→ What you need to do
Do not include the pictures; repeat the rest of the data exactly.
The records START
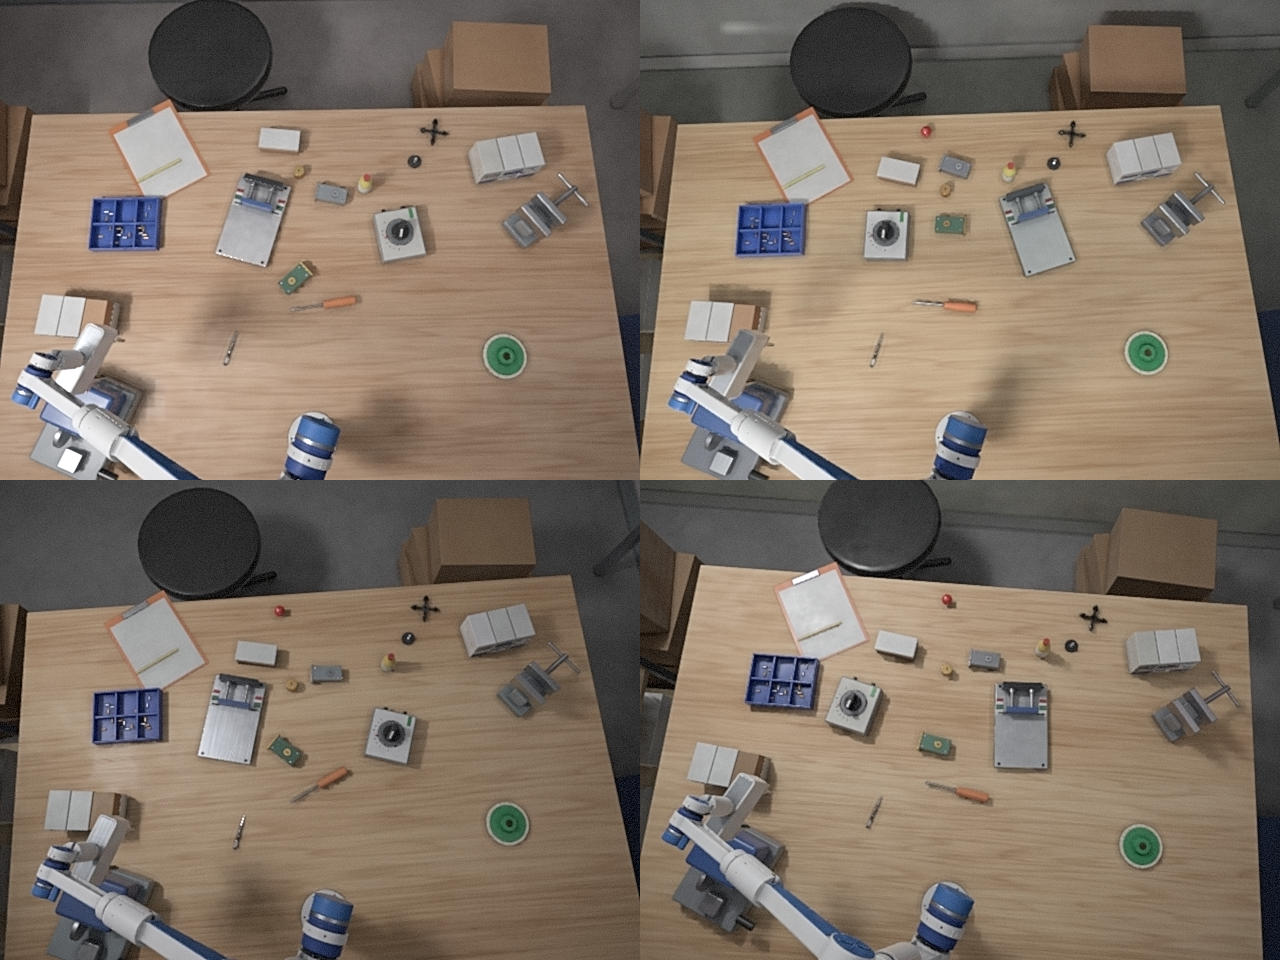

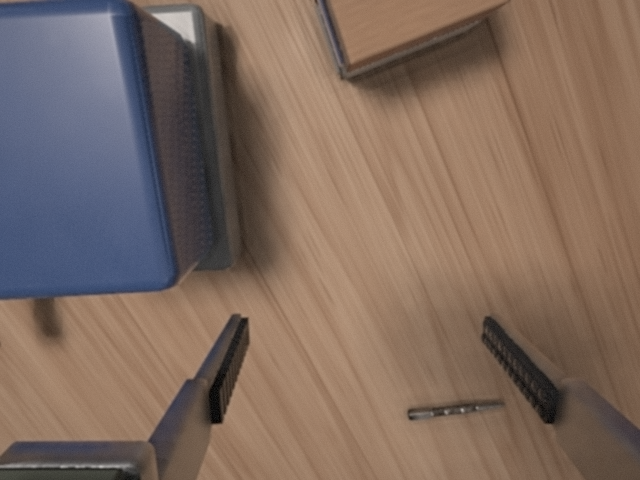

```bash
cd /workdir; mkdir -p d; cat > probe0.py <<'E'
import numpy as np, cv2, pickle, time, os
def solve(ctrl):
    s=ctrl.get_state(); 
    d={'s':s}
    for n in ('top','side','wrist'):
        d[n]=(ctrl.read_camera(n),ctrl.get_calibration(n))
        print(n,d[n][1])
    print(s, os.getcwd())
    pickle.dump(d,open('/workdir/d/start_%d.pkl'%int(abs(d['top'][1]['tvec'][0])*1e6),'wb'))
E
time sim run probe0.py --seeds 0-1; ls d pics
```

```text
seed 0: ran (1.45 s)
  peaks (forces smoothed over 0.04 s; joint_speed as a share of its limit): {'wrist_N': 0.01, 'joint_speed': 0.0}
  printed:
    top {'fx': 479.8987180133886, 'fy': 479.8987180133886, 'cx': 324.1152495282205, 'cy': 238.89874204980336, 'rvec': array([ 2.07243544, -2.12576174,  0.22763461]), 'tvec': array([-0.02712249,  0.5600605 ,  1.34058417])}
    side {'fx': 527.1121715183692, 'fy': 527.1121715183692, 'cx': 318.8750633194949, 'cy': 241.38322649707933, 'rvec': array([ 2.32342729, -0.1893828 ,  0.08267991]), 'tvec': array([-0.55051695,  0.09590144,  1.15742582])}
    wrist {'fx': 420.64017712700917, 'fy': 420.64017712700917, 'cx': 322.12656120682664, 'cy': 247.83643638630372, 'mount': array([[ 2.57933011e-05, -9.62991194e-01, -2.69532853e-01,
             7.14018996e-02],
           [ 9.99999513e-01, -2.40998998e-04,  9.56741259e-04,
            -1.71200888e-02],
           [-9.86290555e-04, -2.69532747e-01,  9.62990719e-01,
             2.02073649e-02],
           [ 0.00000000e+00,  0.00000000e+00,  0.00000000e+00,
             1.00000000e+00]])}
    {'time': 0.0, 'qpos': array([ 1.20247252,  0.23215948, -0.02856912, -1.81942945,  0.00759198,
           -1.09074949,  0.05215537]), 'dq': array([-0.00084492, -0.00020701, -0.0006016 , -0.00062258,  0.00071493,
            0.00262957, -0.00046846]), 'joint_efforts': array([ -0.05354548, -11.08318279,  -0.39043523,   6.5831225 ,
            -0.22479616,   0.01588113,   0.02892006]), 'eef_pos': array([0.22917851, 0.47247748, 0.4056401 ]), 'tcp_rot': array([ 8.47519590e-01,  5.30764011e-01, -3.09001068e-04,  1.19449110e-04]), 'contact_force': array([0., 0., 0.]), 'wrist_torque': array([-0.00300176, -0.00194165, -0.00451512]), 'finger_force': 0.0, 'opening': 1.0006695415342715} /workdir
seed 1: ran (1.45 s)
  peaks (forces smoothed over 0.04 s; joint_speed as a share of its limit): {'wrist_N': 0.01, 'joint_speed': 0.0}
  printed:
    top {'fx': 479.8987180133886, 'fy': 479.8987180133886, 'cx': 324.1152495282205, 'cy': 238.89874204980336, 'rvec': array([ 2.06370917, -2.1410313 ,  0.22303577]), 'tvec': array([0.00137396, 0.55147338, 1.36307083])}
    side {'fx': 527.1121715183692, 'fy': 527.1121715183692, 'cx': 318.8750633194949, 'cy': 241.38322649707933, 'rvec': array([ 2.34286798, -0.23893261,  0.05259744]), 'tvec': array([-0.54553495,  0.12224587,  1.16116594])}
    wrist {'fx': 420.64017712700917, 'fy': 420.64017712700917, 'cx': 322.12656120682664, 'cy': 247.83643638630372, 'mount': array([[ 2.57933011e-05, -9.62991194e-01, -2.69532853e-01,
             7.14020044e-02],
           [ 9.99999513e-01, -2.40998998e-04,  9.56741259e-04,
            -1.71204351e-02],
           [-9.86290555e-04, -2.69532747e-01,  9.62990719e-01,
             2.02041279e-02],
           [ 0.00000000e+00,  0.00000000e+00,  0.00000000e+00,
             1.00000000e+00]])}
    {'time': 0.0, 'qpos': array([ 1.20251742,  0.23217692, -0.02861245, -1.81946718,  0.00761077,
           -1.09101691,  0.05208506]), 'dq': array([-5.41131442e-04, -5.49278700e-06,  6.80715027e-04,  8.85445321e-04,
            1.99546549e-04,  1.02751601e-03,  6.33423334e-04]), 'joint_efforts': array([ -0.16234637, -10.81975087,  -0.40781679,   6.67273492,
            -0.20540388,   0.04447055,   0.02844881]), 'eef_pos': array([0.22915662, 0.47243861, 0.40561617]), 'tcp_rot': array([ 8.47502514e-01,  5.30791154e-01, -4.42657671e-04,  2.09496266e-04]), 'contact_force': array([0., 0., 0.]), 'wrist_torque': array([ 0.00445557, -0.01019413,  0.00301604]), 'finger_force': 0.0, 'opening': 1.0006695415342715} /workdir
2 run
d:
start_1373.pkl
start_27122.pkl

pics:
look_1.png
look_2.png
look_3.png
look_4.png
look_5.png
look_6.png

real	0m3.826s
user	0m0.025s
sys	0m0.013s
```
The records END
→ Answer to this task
```bash
cd /workdir; mkdir -p d; cat > probe0.py <<'E'
import numpy as np, cv2, pickle, time, os
def solve(ctrl):
    s=ctrl.get_state(); 
    d={'s':s}
    for n in ('top','side','wrist'):
        d[n]=(ctrl.read_camera(n),ctrl.get_calibration(n))
        print(n,d[n][1])
    print(s, os.getcwd())
    pickle.dump(d,open('/workdir/d/start_%d.pkl'%int(abs(d['top'][1]['tvec'][0])*1e6),'wb'))
E
time sim run probe0.py --seeds 0-1; ls d pics
```

```text
seed 0: ran (1.45 s)
  peaks (forces smoothed over 0.04 s; joint_speed as a share of its limit): {'wrist_N': 0.01, 'joint_speed': 0.0}
  printed:
    top {'fx': 479.8987180133886, 'fy': 479.8987180133886, 'cx': 324.1152495282205, 'cy': 238.89874204980336, 'rvec': array([ 2.07243544, -2.12576174,  0.22763461]), 'tvec': array([-0.02712249,  0.5600605 ,  1.34058417])}
    side {'fx': 527.1121715183692, 'fy': 527.1121715183692, 'cx': 318.8750633194949, 'cy': 241.38322649707933, 'rvec': array([ 2.32342729, -0.1893828 ,  0.08267991]), 'tvec': array([-0.55051695,  0.09590144,  1.15742582])}
    wrist {'fx': 420.64017712700917, 'fy': 420.64017712700917, 'cx': 322.12656120682664, 'cy': 247.83643638630372, 'mount': array([[ 2.57933011e-05, -9.62991194e-01, -2.69532853e-01,
             7.14018996e-02],
           [ 9.99999513e-01, -2.40998998e-04,  9.56741259e-04,
            -1.71200888e-02],
           [-9.86290555e-04, -2.69532747e-01,  9.62990719e-01,
             2.02073649e-02],
           [ 0.00000000e+00,  0.00000000e+00,  0.00000000e+00,
             1.00000000e+00]])}
    {'time': 0.0, 'qpos': array([ 1.20247252,  0.23215948, -0.02856912, -1.81942945,  0.00759198,
           -1.09074949,  0.05215537]), 'dq': array([-0.00084492, -0.00020701, -0.0006016 , -0.00062258,  0.00071493,
            0.00262957, -0.00046846]), 'joint_efforts': array([ -0.05354548, -11.08318279,  -0.39043523,   6.5831225 ,
            -0.22479616,   0.01588113,   0.02892006]), 'eef_pos': array([0.22917851, 0.47247748, 0.4056401 ]), 'tcp_rot': array([ 8.47519590e-01,  5.30764011e-01, -3.09001068e-04,  1.19449110e-04]), 'contact_force': array([0., 0., 0.]), 'wrist_torque': array([-0.00300176, -0.00194165, -0.00451512]), 'finger_force': 0.0, 'opening': 1.0006695415342715} /workdir
seed 1: ran (1.45 s)
  peaks (forces smoothed over 0.04 s; joint_speed as a share of its limit): {'wrist_N': 0.01, 'joint_speed': 0.0}
  printed:
    top {'fx': 479.8987180133886, 'fy': 479.8987180133886, 'cx': 324.1152495282205, 'cy': 238.89874204980336, 'rvec': array([ 2.06370917, -2.1410313 ,  0.22303577]), 'tvec': array([0.00137396, 0.55147338, 1.36307083])}
    side {'fx': 527.1121715183692, 'fy': 527.1121715183692, 'cx': 318.8750633194949, 'cy': 241.38322649707933, 'rvec': array([ 2.34286798, -0.23893261,  0.05259744]), 'tvec': array([-0.54553495,  0.12224587,  1.16116594])}
    wrist {'fx': 420.64017712700917, 'fy': 420.64017712700917, 'cx': 322.12656120682664, 'cy': 247.83643638630372, 'mount': array([[ 2.57933011e-05, -9.62991194e-01, -2.69532853e-01,
             7.14020044e-02],
           [ 9.99999513e-01, -2.40998998e-04,  9.56741259e-04,
            -1.71204351e-02],
           [-9.86290555e-04, -2.69532747e-01,  9.62990719e-01,
             2.02041279e-02],
           [ 0.00000000e+00,  0.00000000e+00,  0.00000000e+00,
             1.00000000e+00]])}
    {'time': 0.0, 'qpos': array([ 1.20251742,  0.23217692, -0.02861245, -1.81946718,  0.00761077,
           -1.09101691,  0.05208506]), 'dq': array([-5.41131442e-04, -5.49278700e-06,  6.80715027e-04,  8.85445321e-04,
            1.99546549e-04,  1.02751601e-03,  6.33423334e-04]), 'joint_efforts': array([ -0.16234637, -10.81975087,  -0.40781679,   6.67273492,
            -0.20540388,   0.04447055,   0.02844881]), 'eef_pos': array([0.22915662, 0.47243861, 0.40561617]), 'tcp_rot': array([ 8.47502514e-01,  5.30791154e-01, -4.42657671e-04,  2.09496266e-04]), 'contact_force': array([0., 0., 0.]), 'wrist_torque': array([ 0.00445557, -0.01019413,  0.00301604]), 'finger_force': 0.0, 'opening': 1.0006695415342715} /workdir
2 run
d:
start_1373.pkl
start_27122.pkl

pics:
look_1.png
look_2.png
look_3.png
look_4.png
look_5.png
look_6.png

real	0m3.826s
user	0m0.025s
sys	0m0.013s
```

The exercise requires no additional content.